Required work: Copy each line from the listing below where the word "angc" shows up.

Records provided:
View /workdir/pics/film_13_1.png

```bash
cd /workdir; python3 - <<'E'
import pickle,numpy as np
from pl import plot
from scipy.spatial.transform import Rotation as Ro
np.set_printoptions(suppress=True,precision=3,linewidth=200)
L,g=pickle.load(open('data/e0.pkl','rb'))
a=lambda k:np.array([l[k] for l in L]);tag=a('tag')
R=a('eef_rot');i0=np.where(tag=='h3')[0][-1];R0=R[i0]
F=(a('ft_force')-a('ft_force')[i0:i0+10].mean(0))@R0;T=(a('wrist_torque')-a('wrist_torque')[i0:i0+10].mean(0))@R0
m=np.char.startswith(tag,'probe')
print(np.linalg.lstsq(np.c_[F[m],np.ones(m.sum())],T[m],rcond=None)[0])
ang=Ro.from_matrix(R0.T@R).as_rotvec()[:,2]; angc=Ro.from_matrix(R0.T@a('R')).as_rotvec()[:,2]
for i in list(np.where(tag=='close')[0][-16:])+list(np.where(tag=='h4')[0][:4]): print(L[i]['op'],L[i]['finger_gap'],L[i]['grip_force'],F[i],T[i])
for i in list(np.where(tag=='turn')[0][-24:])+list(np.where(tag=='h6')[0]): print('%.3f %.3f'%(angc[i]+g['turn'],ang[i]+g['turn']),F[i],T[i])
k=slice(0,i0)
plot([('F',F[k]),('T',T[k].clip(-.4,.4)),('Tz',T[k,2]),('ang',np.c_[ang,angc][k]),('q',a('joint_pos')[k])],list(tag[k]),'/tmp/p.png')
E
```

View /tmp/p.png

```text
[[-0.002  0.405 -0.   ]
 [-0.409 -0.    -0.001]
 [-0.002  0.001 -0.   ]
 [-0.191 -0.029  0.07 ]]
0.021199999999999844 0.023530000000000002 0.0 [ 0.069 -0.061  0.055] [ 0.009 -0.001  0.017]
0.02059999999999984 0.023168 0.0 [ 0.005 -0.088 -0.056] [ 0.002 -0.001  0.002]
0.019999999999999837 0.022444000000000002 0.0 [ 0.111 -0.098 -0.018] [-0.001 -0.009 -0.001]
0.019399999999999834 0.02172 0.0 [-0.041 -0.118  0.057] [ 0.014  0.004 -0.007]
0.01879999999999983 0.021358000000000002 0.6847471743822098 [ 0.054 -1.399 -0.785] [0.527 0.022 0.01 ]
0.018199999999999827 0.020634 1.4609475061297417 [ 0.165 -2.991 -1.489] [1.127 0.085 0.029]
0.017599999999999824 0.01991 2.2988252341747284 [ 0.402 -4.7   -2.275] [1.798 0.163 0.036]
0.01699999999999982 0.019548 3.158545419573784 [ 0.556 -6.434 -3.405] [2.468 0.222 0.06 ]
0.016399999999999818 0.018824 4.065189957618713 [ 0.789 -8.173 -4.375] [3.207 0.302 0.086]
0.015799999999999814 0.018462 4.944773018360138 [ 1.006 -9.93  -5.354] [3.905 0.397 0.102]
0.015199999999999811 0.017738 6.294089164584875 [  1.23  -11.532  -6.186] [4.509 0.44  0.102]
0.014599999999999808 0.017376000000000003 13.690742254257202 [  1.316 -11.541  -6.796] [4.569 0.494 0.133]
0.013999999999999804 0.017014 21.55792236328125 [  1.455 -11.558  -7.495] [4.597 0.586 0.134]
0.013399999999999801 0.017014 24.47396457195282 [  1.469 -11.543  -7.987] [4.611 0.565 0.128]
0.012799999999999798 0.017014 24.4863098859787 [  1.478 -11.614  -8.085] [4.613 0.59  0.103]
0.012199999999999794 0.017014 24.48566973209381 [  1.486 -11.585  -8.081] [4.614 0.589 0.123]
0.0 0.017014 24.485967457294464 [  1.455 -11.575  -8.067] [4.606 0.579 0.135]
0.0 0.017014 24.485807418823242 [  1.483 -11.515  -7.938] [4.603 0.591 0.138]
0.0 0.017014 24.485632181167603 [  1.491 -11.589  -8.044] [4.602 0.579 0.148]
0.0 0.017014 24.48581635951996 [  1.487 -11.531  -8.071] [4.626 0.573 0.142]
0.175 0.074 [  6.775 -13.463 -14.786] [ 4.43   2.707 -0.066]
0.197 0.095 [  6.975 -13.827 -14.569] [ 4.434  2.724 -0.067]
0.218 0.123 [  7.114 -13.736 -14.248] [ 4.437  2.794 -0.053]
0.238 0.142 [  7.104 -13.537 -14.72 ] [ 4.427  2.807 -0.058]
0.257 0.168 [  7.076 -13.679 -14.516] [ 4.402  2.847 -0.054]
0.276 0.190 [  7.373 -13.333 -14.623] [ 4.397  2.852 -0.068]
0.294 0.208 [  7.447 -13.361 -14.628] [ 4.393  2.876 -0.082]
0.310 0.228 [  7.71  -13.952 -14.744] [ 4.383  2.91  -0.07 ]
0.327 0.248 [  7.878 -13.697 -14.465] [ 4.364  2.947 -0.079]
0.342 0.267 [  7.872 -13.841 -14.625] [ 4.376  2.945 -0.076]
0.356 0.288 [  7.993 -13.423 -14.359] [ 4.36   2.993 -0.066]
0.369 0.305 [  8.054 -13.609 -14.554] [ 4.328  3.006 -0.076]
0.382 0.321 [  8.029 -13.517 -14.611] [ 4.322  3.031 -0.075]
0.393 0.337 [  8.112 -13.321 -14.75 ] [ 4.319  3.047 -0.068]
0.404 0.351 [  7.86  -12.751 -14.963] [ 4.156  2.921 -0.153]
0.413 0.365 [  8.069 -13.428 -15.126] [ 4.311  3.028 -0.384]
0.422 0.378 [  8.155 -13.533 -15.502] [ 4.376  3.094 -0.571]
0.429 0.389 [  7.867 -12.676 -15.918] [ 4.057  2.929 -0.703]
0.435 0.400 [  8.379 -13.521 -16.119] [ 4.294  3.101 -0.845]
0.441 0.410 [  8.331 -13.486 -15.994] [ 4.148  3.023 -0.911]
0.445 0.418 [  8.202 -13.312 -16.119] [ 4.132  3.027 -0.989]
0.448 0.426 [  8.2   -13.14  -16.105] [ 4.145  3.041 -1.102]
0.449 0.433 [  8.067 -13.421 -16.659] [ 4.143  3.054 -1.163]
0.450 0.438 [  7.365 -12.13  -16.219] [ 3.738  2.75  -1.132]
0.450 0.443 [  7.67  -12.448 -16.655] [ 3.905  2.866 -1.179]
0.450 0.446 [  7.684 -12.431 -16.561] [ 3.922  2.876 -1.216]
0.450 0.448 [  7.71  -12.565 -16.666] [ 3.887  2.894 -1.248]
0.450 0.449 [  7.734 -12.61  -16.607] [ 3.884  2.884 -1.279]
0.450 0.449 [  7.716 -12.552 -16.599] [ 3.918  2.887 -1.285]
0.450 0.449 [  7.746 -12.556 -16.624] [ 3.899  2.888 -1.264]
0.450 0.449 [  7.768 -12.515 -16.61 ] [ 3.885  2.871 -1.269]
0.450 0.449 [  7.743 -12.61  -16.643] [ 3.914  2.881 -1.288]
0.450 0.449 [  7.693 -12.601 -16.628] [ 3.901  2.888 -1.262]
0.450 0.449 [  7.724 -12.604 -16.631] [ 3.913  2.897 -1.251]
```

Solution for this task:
ang=Ro.from_matrix(R0.T@R).as_rotvec()[:,2]; angc=Ro.from_matrix(R0.T@a('R')).as_rotvec()[:,2]
for i in list(np.where(tag=='turn')[0][-24:])+list(np.where(tag=='h6')[0]): print('%.3f %.3f'%(angc[i]+g['turn'],ang[i]+g['turn']),F[i],T[i])
plot([('F',F[k]),('T',T[k].clip(-.4,.4)),('Tz',T[k,2]),('ang',np.c_[ang,angc][k]),('q',a('joint_pos')[k])],list(tag[k]),'/tmp/p.png')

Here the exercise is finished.